Fritzl 'may have been in the area of murder'
Police in Austria are examining links between the murder of a young woman and the man who has confessed to holding his daughter captive for 24 years and fathering her seven children.
The body of Martina Posch was discovered 22 years ago near a lake where Josef Fritzl owned property.
Martina, who was 17, had vanished 10 days earlier.
Her corpse was found on the shore of Mondsee lake near Salzburg.
She was believed to have been raped.
Alois Lissl, chief of police of Upper Austria province, said that although no evidence had surfaced so far, police have widened their investigation into the unsolved murder 22 years ago to include Fritzl because he could have been in the area at the 'time and place' of the killing.
“We have found no sign” of a concrete link up to now, Mr Lissl said.

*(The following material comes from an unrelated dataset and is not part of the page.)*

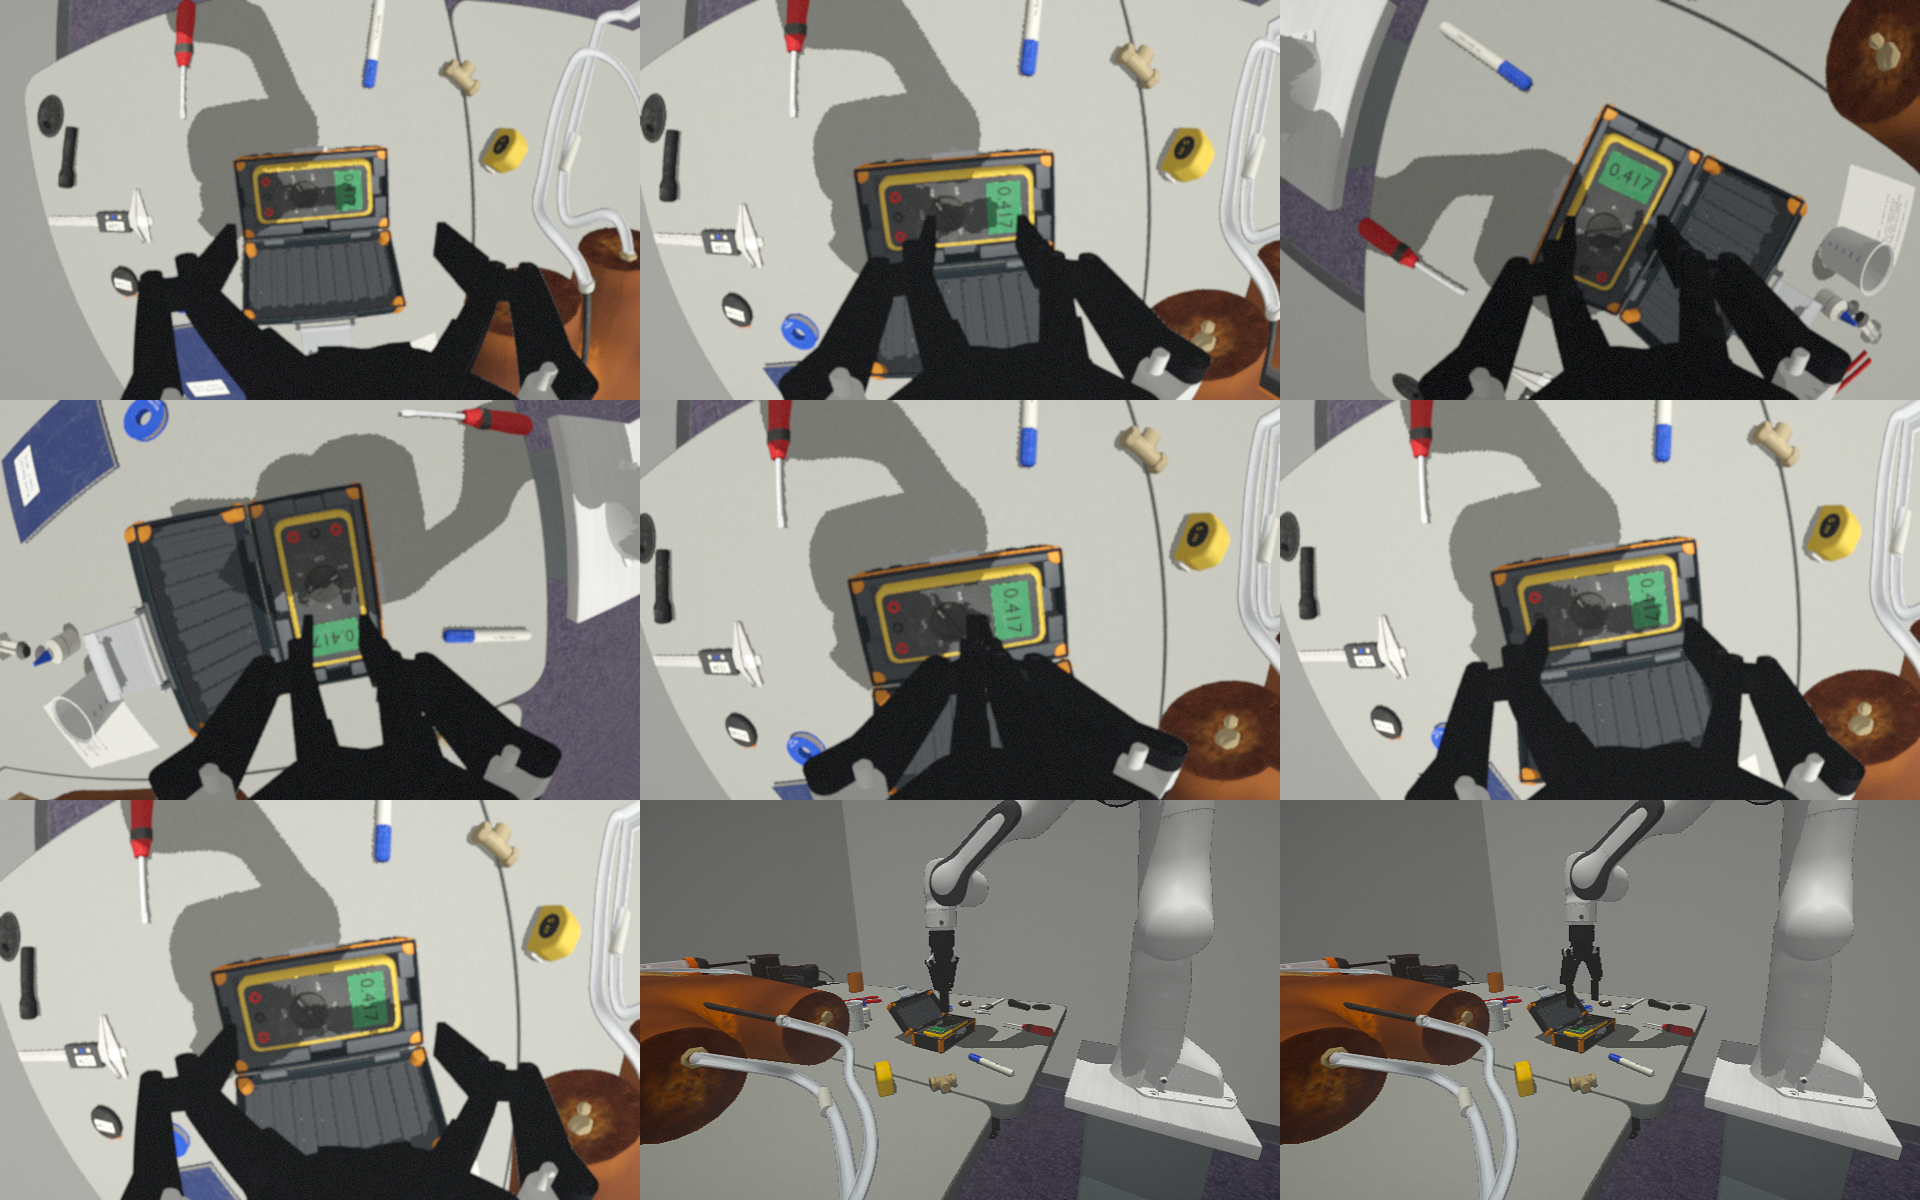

But he added Fritzl would be asked for an alibi because the property owned by his wife could mean he was in the area when Posch was killed.
“We are looking at the case from a third angle,” he said.
Fritzl has admitted keeping his daughter Elisabeth in a secret dungeon underneath his home in the town of Amstetten where she had the seven children by him.
Hospital personnel in Lower Austria, meanwhile, fought to save the life of Elisabeth’s 19-year-old daughter Kerstin whose emergency admission to hospital triggered the discovery that her family had been imprisoned and terrorised for decades.
Her condition was critical but stable.
She is the eldest of the seven children Fritzl fathered with his daughter.
Kerstin, who is in an induced coma, is undergoing dialysis because of the effects of lack of oxygen. She was brought to the hospital unconscious and later suffered seizures.
The fate of her family came to light after doctors, mystified by her ailment, publicly appealed for her mother to come forward because they needed her medical history.
Authorities were providing little information about Fritzl, 73, who they say has confessed to locking up Elisabeth since she was 18 and repeatedly raping her. He said he incinerated the body of one of her children, who died in infancy.
Leopold Etz, chief of homicide for Lower Austria province, said authorities were confident that Fritzl acted alone.
“I think we can rule out accomplices,” he said.
He said DNA tests confirmed that no other man entered the soundproof cellar rooms Fritzl made into a prison below his home.
Fritzl let his wife Rosemarie believe that Elisabeth had run away to join a religious cult when she disappeared, and authorities say there was no evidence she knew what was going on.